Tiba-tiba saja, sumpah serapah dari Akina dan pihaknya, terputar di ingatan Rasya. Semua sumpah serapah penuh emosional sekaligus air mata.
“Astaghfirullah ....” Rasya mengusap wajahnya menggunakan kedua tangan.
“Bagaimana Pak Rasya? Sebagai suami dari ibu Irene,” ucap sang dokter dan memang dokter yang berbeda dari sebelumnya. Ia seorang pria paruh baya bertubuh segar.
“Lakukan yang terbaik, Dok! Tolong selamatkan istri saya. Karena andai tidak diangkat pun, rahim istri saya sudah tidak berfungsi dan hanya akan menyakiti istri saya, kan?” ucap Rasya tanpa bisa menahan tangis apalagi kesedihannya.
Di sebelah kanan Rasya, orang tua Rasya maupun orang tua Irene, juga jadi menangis. Keempatnya diselimuti kesedihan dan menjadi tersedu-sedu. Namun, meski tahu yang sepenuhnya salah itu Irene, keempatnya tetap tidak bisa menerima bayi perempuan yang Irene lahirkan. Padahal jelas, bayi itu tidak bersalah. Bayi itu korban keegoisan Irene.

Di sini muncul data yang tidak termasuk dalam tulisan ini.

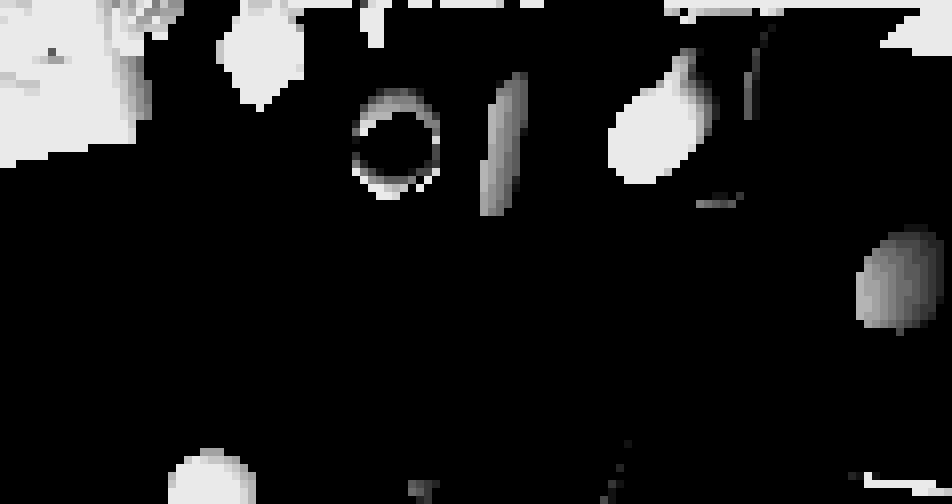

Operasi pengangkatan rahim yang akan Irene jalani, sudah langsung dipersiapkan. Rasya terduduk lemas di lantai depan ruang operasi. Tatapannya kosong, sementara kedua tangannya perlahan mendekap kedua lututnya. Rasya jadi ingat terus ke keluarga kecilnya dan Akina. Keluarga kecil yang selalu dipenuhi keceriaan sekaligus kebahagiaan. Padahal, kehidupan yang mereka jalani, sangat sederhana. Benar-benar jauh dari kemewahan.
“Aku harus minta maaf ke mereka,” pikir Rasya yang yakin, maaf dari Akina sekeluarga menjadi alasan utama dirinya dan Irene diringankan balasannya.
Keadaan Rasya yang tampak sangat terpukul, membuat kedua orang tua Irene apalagi orang tua Rasya, merasa sangat kasihan. Keempatnya membiarkan Rasya pergi, meski kali ini, Rasya melakukannya tanpa pamit.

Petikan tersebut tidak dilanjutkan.